While that claim is not correctly sourced in the document, there is a study that shows smartphones have an effect on course comprehension and well-being – but among college students rather than adolescents. Melissa DiMartino, the researcher and professor at New York Tech who published that study, said that even though she has not studied the effects of cellphones on adolescents, she thinks her findings would only be amplified in that population

“Their brains are still developing. They’re very malleable. And if you look at the research around smartphones, a lot of it is mirroring that of a substance addiction or any other type of addictive behavior,” she said.

She said the tricky part about actually studying adolescents, like the titles of the false studies from the state suggest, is that researchers must get permission from schools to research their students.

The department updated the document online on Friday, after multiple inquiries from the Alaska Beacon about the origin of the sources. The updated reference list replaced the citation of  a nonexistent article in the more-than-100-year-old Journal of Educational Psychology, with a  real article from the Malaysian Online Journal of Educational Technology.

Bishop said there was “nothing nefarious” at play with the mistakes and no discernable harm came from the incident.

The false citations do point to how AI misinformation can influence state policy, however — especially if high-level state officials use the technology as a drafting shorthand that causes mistakes that end up in public documents and official resolutions.

The statement from the education department spokesperson suggests the use of such “placeholders” is not unusual in the department. This kind of mistake could easily be repeated if those placeholders are typically AI-generated content.

Pavlick, the AI expert, said that the situation points to broader reckonings with where people get their information and the circulation of misinformation.

“I think there’s also a real concern, especially when people in positions of authority use this, because of this kind of degrading of trust that’s already there, right?” she said. “Once it comes out a few times that information is fake, whether intentionally or not, then it becomes easy to dismiss anything as fake.”
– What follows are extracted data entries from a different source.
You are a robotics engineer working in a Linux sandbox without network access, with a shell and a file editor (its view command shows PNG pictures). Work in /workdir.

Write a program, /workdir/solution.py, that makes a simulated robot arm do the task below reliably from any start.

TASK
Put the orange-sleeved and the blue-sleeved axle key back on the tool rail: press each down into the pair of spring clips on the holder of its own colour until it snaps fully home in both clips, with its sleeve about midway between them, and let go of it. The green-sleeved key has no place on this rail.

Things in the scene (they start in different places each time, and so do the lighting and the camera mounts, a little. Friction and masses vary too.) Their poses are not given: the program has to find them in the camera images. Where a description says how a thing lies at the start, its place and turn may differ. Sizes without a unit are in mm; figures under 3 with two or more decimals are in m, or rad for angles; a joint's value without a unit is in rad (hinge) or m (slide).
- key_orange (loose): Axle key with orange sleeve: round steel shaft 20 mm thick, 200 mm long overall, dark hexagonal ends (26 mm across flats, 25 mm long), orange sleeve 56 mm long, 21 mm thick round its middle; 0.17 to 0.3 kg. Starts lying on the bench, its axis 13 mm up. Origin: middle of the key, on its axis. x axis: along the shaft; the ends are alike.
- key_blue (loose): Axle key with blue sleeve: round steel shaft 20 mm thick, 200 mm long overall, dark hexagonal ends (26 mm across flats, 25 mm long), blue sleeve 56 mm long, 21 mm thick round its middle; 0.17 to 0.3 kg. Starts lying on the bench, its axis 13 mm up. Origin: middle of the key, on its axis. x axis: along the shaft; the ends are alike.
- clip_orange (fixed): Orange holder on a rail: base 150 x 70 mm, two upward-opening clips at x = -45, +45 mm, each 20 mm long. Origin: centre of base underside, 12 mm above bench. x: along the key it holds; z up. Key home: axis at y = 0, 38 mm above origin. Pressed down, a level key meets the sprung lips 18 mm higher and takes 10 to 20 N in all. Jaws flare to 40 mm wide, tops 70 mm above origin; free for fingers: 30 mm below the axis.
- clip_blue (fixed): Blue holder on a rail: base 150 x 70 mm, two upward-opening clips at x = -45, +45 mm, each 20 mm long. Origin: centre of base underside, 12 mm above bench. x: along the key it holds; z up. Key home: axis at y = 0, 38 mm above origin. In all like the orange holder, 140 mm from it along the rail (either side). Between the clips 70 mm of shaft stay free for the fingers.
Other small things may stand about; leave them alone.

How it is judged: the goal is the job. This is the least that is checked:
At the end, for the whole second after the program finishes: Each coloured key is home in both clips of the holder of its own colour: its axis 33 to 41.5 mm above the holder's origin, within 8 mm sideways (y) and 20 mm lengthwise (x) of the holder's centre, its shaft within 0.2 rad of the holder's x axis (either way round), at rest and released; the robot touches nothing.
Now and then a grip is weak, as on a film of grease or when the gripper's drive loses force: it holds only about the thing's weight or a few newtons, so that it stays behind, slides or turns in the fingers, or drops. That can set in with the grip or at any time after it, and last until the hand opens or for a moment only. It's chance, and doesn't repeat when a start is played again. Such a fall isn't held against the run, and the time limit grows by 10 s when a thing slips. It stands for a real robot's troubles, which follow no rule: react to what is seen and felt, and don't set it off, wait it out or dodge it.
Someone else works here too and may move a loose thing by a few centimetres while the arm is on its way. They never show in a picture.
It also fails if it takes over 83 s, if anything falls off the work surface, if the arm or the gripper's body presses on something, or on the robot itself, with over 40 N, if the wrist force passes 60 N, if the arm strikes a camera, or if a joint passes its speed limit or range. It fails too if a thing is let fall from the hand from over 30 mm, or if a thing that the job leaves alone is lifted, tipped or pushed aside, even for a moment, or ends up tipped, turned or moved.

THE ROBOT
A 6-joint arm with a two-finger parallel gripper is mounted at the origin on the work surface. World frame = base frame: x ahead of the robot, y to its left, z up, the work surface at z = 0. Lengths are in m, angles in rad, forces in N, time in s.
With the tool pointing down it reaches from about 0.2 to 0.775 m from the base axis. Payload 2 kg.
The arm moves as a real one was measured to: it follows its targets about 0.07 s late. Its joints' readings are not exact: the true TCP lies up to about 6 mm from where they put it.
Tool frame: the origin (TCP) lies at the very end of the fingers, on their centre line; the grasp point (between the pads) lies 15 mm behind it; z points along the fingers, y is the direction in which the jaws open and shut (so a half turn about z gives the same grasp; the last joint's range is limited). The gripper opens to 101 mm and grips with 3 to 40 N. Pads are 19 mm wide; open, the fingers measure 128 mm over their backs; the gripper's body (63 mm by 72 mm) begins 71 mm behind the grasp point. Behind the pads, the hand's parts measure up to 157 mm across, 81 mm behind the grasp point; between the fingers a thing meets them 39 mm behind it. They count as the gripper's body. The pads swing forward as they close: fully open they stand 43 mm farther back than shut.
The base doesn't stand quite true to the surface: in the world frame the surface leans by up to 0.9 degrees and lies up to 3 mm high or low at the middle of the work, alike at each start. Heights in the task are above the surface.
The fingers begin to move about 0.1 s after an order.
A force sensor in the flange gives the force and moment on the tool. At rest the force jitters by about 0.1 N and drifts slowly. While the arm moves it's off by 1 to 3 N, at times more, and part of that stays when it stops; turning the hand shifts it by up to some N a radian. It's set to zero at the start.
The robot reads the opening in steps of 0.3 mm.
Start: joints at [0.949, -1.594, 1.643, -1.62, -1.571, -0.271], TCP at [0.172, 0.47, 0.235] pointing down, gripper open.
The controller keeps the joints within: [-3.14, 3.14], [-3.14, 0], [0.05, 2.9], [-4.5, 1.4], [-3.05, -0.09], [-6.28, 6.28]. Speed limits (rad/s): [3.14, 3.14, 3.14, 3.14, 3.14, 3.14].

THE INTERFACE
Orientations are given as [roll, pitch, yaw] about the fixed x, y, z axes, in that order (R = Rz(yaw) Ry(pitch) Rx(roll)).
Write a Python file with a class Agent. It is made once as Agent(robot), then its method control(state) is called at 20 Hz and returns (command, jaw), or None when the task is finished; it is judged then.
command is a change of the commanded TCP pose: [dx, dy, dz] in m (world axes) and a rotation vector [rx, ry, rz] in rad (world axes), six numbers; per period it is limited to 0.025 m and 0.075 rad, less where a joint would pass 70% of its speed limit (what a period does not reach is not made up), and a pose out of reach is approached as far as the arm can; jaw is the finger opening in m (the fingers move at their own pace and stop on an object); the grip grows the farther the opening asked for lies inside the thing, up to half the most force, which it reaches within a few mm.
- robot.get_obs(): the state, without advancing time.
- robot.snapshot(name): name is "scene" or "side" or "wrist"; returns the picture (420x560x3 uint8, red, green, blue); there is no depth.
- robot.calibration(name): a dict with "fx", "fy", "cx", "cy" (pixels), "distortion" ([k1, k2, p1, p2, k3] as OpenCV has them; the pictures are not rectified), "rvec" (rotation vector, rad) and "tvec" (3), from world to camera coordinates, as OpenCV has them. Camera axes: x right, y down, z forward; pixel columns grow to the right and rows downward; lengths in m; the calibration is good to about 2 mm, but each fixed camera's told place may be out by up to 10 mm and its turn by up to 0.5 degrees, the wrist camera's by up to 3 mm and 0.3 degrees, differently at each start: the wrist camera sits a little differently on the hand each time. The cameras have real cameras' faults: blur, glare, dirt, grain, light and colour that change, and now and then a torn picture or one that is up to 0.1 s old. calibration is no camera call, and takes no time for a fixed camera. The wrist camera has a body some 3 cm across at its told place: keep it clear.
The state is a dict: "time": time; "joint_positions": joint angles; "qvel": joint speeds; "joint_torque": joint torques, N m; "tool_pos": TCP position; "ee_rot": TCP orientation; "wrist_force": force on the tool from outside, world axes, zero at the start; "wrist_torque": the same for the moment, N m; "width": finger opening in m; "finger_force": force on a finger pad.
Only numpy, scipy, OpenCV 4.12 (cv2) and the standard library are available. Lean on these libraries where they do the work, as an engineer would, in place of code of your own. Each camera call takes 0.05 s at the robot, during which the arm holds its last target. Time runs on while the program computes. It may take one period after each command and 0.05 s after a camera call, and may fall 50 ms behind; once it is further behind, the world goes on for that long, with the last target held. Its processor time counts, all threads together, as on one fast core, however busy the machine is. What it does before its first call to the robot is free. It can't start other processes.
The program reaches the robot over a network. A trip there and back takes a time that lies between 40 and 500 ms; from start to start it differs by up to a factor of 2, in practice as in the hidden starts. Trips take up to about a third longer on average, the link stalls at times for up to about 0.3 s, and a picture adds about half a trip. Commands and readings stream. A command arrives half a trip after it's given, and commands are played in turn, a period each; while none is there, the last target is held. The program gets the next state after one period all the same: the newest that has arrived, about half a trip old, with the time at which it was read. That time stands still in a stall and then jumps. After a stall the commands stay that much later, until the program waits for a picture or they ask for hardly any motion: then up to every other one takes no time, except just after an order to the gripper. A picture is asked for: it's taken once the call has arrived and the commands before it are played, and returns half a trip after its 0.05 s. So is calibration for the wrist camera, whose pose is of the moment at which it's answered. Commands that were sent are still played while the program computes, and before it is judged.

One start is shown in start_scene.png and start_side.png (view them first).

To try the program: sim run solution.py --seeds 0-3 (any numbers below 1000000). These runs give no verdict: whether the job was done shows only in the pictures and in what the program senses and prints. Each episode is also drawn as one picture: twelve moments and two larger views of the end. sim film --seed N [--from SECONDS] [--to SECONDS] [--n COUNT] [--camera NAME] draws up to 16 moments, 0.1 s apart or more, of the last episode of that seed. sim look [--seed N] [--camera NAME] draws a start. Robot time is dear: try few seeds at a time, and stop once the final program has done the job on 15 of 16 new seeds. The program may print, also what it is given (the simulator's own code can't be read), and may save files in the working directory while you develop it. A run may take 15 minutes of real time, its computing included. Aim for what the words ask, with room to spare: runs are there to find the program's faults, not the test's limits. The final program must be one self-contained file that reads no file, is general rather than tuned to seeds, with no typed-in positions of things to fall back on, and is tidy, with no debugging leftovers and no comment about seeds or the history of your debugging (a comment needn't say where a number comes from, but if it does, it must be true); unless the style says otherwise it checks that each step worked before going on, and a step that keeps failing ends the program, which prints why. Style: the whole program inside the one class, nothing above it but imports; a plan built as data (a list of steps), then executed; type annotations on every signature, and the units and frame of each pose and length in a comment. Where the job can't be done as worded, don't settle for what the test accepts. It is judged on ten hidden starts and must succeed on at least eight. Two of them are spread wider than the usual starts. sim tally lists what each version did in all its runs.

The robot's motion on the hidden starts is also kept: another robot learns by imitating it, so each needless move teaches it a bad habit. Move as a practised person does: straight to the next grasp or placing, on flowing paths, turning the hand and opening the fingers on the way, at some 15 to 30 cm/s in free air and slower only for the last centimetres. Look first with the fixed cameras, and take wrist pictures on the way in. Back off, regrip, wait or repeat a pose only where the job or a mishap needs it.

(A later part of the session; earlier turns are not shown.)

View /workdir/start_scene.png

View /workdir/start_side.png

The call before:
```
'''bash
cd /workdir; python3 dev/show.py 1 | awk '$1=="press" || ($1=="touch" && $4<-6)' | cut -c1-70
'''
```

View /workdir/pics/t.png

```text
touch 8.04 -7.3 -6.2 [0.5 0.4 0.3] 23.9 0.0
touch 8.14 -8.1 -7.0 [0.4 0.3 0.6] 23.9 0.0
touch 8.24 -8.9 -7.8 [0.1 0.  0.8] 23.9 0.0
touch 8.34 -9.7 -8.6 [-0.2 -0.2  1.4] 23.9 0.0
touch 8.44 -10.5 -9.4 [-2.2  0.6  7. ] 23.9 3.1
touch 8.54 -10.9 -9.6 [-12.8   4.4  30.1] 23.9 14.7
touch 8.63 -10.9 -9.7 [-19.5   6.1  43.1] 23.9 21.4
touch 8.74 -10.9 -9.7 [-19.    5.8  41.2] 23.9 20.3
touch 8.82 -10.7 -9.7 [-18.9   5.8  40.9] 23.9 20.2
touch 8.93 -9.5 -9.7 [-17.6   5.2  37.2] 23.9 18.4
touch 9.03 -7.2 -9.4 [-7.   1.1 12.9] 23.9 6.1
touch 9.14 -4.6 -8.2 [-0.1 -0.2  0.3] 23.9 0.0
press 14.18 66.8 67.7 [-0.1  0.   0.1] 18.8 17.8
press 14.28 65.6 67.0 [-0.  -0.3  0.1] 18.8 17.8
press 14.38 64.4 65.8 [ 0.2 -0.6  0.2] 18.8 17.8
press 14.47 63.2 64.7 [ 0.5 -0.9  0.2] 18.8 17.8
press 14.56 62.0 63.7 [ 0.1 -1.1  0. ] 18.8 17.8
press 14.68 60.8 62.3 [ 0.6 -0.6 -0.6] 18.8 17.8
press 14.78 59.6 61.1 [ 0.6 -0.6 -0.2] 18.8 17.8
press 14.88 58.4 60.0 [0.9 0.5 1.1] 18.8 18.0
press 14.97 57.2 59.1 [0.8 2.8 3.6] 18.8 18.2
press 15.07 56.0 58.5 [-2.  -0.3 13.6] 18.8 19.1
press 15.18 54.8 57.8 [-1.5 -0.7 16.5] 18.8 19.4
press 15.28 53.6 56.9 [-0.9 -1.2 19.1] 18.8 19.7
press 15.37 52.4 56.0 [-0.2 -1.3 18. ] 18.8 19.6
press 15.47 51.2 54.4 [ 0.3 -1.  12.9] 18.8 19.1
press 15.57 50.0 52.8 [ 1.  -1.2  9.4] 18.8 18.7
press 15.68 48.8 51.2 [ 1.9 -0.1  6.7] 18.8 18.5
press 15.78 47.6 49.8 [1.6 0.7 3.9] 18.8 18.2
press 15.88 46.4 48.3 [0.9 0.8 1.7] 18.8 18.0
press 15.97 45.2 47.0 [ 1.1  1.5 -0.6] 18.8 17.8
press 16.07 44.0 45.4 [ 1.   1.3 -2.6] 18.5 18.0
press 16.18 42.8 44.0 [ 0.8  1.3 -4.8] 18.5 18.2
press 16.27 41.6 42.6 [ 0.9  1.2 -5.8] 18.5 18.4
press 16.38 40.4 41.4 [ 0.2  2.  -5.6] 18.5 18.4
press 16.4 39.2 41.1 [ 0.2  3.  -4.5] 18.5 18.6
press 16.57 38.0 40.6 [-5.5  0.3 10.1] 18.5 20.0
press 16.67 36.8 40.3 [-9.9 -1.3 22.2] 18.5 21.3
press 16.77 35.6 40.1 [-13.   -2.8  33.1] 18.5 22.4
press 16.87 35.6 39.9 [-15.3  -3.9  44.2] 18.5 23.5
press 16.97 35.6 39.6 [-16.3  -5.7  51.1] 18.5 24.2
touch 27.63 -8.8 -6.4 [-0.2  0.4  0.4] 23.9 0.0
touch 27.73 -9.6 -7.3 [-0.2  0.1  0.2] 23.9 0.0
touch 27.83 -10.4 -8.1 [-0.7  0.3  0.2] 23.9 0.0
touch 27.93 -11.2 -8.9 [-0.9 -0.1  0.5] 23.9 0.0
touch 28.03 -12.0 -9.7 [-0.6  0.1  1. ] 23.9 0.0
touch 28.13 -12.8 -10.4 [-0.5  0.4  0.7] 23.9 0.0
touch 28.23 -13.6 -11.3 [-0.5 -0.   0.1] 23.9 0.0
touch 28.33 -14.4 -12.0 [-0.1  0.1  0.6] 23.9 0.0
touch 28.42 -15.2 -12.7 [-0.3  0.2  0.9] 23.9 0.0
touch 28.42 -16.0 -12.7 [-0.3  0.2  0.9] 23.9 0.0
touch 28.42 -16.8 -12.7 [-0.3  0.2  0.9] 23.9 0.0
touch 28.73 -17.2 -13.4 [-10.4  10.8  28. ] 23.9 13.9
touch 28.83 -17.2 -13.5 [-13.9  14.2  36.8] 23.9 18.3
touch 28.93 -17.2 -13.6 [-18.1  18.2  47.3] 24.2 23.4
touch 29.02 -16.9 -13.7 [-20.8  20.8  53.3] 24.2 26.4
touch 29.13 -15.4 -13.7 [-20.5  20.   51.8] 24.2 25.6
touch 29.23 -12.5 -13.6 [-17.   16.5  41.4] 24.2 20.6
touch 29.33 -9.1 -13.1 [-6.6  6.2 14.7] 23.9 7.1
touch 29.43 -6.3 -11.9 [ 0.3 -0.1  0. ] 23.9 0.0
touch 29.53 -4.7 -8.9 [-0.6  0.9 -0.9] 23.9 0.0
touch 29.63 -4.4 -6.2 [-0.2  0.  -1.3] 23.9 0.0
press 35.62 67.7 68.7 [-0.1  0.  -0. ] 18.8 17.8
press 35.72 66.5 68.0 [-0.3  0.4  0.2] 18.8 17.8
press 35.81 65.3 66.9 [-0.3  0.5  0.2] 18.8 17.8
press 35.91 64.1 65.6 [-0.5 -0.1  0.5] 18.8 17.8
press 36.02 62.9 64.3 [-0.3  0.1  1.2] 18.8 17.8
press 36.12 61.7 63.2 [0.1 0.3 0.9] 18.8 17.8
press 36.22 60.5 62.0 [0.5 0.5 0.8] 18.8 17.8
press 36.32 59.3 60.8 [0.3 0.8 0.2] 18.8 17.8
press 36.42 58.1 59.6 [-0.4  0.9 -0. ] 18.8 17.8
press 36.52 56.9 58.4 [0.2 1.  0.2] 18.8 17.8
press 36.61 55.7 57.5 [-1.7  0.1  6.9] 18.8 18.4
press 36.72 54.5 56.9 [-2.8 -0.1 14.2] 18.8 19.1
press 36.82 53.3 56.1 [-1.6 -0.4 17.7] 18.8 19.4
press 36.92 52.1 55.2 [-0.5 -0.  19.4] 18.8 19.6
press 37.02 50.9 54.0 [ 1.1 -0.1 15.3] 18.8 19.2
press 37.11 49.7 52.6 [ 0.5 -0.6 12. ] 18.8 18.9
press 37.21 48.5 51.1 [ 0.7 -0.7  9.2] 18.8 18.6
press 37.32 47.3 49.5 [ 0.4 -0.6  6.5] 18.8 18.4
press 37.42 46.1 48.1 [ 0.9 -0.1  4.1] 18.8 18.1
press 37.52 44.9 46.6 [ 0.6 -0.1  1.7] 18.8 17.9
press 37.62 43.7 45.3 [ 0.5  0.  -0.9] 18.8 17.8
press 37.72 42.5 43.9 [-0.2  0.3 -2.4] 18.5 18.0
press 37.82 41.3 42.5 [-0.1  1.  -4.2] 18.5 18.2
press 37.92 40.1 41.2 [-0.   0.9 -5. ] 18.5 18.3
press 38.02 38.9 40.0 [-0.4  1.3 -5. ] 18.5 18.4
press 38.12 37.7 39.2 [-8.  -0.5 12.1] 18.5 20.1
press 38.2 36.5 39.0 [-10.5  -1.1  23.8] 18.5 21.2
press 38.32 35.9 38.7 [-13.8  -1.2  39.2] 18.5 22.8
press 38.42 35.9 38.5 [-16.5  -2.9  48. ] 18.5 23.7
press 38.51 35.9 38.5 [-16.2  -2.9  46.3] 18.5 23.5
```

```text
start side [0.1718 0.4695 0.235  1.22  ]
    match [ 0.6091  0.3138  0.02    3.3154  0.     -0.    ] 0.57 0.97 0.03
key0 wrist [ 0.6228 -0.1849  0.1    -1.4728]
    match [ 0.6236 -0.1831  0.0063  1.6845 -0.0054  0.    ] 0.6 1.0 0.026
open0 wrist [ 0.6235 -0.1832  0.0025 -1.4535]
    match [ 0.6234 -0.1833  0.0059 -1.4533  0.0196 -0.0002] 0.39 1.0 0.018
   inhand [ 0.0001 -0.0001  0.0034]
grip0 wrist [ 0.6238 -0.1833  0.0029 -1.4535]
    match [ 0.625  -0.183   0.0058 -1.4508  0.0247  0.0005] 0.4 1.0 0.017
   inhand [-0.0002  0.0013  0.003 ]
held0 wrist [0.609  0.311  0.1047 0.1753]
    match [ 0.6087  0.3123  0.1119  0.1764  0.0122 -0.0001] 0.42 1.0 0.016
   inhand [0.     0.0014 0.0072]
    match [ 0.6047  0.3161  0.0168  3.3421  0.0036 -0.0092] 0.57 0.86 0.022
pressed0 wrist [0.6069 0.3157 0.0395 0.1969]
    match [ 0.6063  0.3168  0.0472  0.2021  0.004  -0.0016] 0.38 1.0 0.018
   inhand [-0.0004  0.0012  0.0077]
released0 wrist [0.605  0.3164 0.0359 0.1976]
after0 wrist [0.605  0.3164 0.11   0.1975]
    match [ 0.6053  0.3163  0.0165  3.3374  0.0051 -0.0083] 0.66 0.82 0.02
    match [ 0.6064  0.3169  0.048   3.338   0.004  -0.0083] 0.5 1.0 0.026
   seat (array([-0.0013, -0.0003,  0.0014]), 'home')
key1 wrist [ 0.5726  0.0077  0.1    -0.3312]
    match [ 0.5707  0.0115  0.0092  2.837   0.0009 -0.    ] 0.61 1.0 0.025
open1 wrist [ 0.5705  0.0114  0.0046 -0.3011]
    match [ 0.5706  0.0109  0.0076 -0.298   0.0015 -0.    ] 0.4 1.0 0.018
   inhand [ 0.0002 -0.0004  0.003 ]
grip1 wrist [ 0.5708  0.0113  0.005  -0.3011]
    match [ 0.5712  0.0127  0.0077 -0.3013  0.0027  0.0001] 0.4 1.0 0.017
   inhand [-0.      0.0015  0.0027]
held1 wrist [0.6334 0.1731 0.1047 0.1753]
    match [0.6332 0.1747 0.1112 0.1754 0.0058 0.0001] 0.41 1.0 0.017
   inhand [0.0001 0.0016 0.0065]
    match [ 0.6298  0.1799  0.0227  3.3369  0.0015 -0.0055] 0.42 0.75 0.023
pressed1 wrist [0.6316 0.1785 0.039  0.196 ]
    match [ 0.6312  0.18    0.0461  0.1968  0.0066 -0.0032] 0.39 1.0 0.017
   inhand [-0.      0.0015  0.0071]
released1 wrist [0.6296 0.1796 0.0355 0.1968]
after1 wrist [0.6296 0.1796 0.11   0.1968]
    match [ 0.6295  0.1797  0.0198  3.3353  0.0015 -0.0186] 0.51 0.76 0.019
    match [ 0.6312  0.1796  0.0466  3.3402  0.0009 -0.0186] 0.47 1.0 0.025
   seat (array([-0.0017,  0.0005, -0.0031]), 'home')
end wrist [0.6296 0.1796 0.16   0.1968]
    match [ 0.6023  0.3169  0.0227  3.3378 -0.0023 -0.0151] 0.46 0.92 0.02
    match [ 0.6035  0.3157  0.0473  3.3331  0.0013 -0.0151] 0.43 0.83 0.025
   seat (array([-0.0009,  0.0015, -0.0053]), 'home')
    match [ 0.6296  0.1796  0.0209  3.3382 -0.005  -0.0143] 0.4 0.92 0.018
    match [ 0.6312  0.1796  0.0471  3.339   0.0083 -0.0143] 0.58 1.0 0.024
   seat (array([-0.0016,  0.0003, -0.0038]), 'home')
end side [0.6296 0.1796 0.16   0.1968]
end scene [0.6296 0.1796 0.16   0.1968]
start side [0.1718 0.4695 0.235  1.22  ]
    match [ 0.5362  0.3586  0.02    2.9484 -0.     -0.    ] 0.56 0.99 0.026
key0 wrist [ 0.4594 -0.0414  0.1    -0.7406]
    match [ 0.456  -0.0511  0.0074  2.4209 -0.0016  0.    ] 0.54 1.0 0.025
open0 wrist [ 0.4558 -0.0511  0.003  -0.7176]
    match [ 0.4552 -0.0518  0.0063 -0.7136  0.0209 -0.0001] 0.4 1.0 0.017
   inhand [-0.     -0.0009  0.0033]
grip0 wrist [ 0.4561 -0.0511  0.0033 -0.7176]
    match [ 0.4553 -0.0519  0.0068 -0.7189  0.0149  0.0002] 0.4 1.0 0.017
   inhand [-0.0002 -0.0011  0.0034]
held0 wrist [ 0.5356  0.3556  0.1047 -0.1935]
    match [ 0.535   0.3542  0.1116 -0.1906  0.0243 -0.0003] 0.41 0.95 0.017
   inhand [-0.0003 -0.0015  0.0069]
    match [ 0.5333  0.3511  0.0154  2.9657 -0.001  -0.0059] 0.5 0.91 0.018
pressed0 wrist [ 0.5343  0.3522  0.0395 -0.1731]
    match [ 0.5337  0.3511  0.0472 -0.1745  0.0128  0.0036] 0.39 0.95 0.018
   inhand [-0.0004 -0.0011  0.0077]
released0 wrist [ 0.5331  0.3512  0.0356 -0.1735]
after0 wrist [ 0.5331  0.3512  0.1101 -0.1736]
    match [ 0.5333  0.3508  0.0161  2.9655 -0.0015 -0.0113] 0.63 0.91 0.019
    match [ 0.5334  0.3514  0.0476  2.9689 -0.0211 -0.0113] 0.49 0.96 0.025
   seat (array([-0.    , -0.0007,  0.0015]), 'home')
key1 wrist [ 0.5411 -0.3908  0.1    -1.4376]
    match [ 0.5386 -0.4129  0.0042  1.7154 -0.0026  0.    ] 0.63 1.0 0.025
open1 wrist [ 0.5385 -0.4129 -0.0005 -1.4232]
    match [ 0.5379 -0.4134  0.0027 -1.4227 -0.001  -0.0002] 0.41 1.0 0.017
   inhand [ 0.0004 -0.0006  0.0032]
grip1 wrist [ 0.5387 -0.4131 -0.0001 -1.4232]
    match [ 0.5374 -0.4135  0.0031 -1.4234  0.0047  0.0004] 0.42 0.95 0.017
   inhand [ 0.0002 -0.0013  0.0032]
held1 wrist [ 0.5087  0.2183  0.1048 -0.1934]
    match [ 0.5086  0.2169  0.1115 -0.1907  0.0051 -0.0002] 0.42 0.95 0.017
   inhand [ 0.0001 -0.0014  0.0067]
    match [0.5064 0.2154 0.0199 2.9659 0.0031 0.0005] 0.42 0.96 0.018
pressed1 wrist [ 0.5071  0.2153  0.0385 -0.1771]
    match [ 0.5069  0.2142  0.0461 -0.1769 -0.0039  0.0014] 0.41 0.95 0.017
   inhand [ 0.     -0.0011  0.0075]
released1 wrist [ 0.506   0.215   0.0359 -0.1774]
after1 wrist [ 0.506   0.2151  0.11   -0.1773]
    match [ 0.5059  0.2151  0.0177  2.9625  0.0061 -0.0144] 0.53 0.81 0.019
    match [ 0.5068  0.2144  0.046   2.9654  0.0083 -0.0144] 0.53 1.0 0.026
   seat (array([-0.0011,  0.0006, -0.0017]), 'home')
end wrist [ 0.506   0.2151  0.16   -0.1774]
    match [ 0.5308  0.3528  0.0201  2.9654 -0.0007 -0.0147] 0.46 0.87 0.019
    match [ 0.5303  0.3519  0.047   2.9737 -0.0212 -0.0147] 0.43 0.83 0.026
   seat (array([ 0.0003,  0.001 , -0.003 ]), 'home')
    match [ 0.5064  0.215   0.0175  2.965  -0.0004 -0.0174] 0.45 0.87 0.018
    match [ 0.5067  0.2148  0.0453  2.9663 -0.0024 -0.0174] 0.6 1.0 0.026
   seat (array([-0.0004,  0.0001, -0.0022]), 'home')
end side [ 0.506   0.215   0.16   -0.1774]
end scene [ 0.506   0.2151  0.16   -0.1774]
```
In this example, scientific articles — long accepted forms of validating an argument with research, data and facts — are in question, which could undermine the degree to which they remain a trusted resource.

“I think for a lot of people, they think of AI as the substitute for search in the same way, because in some ways it feels similar. Like, they’re at their computer, they’re typing into a text box, and they’re getting these answers,” she said. 

She pointed to a legal case last year, where an attorney used an AI chatbot to write a filing. The chatbot cited fake cases that the lawyer then used in court, which led the judge to consider punishing the attorney. Pavlick said those errors there remind her of what happened in the DEED document.

She said it is concerning that the technology has become so widely used without a corresponding increase in public understanding of how it works. 

“I don’t know whose responsibility this really is — it probably falls more on us, the AI community, right, to educate better, because it’s kind of hard to fault people for not understanding, for not realizing that they need to treat this different than other other search tools, other technology,” she said.

She said boosting AI literacy is one way to avoid misuse of the technology, but there aren’t universally acknowledged best practices for how that should happen.

“I think a few examples of stuff like this, hopefully will escalate so that the whole country, the world, gets a little more interested in the outcomes of this,” she said.

Alaska Beacon editor’s note: This article has been updated to note that Zadalis wrote the resolution.

Route Fifty editor's note: This article's original headline was edited by Route Fifty.